WW2: A  poignant tale to show Hitler’s reign through the eyes of a young boy

  • ISBN: 978-0440866626
  • Genre: Childrens

What you need to know before your trail

Hitler’s Canary was the name the British gave Denmark for the  way in which the Danes appeared to do nothing against the onslaught of Hitler, instead waiting as if they were sitting in a cage, like a canary and singing to his tune.

Bamse is 13 when he hears this on the radio and is horrified by it. His family don’t know much about politics and don’t pretend to get involved but Bamse is bothered by what others are calling his country. His father tells him not to let it bother him, not to get involved. But his brother has joined the resistance and now Bamse wants to do the same…

Travel Guide

The usual bright blue spring sky of Copenhagen was crowded with heavy grey planes. I didn’t know it then but they were German Junkers. “It was almost like an air show”. The horrors of the Nazi invasion of Denmark as seen through the eyes of a young boy. An air show yes, but one of the most chilling kind.

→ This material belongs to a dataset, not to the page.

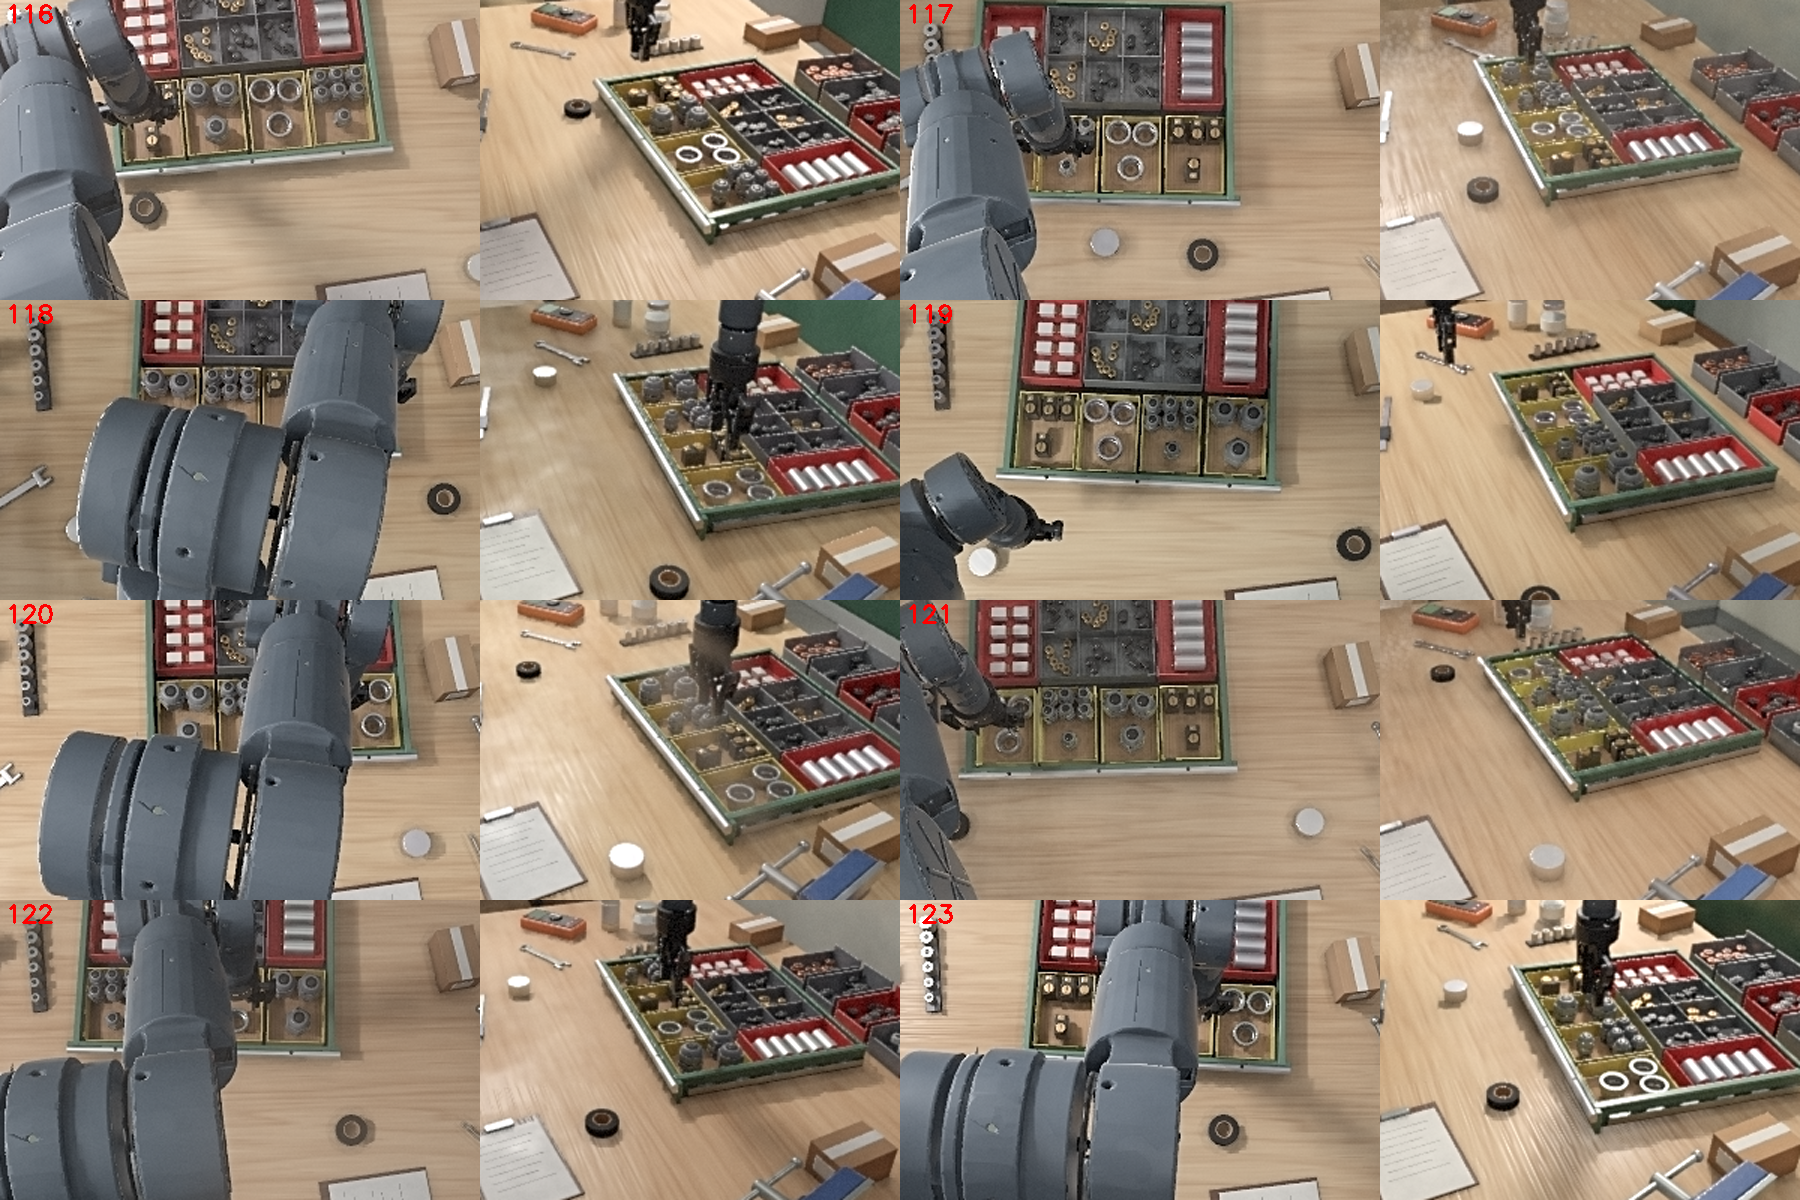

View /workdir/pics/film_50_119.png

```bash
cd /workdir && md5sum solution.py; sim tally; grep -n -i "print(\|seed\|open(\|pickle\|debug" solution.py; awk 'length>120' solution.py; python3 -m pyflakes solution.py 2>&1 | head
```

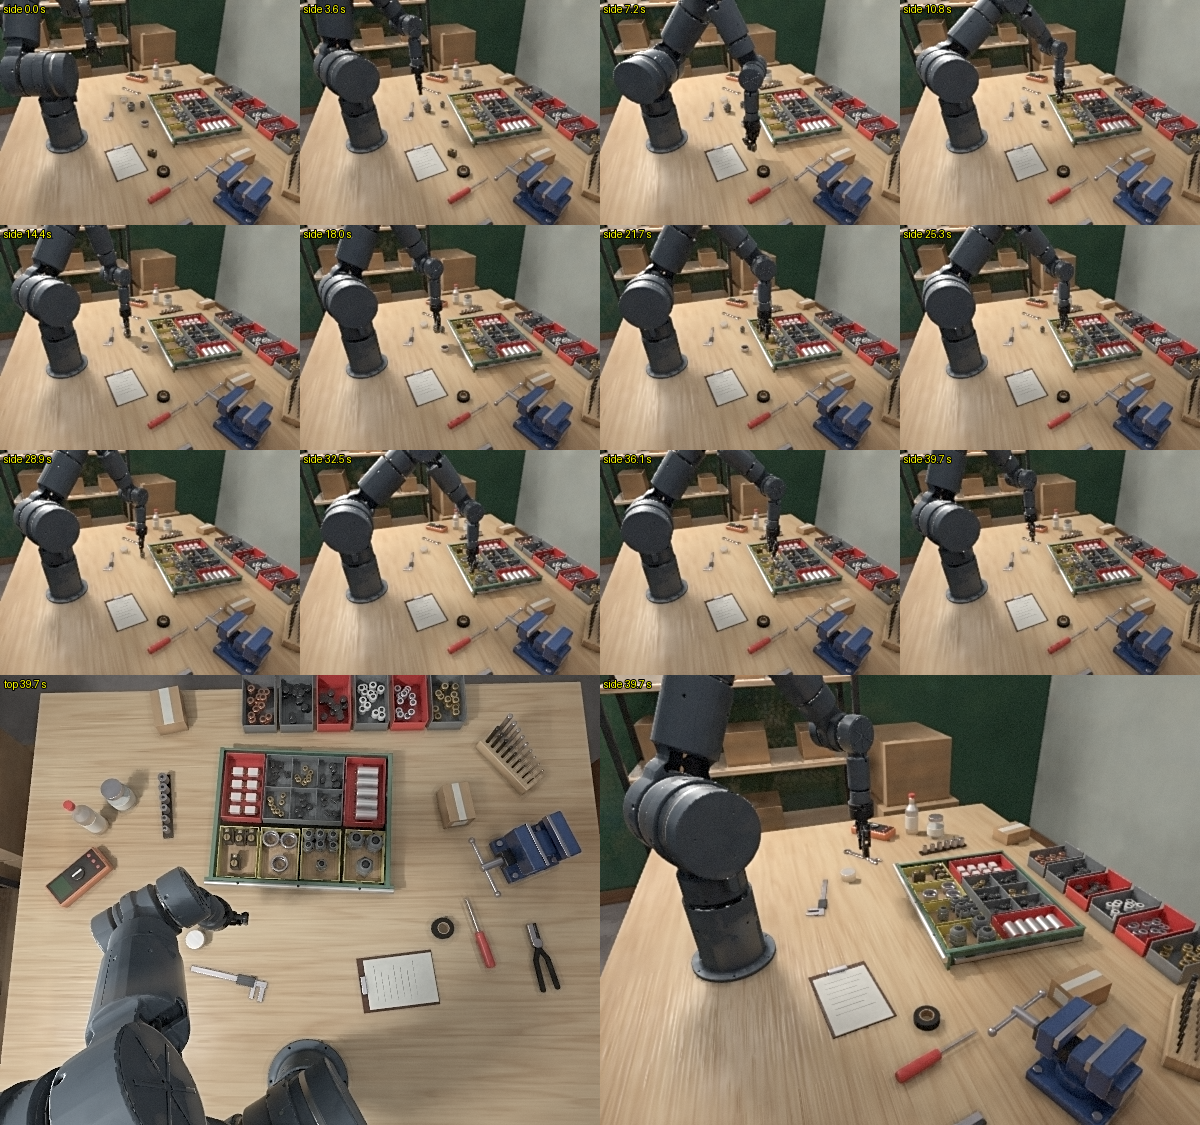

Told in a series of Acts as Bamse’s family is one of actors who love performing on the stage, this is his story of how war came to Denmark in 1940 and how all Germans are not bad and all the Danes were not good. He says there are good and bad people all over and it’s not always easy to tell the difference.

Danish people live by the adage of ‘Livskunst’ – the art of living and Bamse’s family believes that all of the world is  a stage just like Shakespeare once said. This allows him to see what is being played out  on the world stage in 1940.

This book is apparently based on Sandi Toksvig’s father and how he remembered growing up in Denmark during the Nazi occupation. A  mix of fact and fiction but an overall picture of how the Danes viewed that time.

When Bamse discovers the German plans for the Jewish population, his resolve to join the Resistance grows. Many families at the time helped Jewish people escape and this is a homage to them.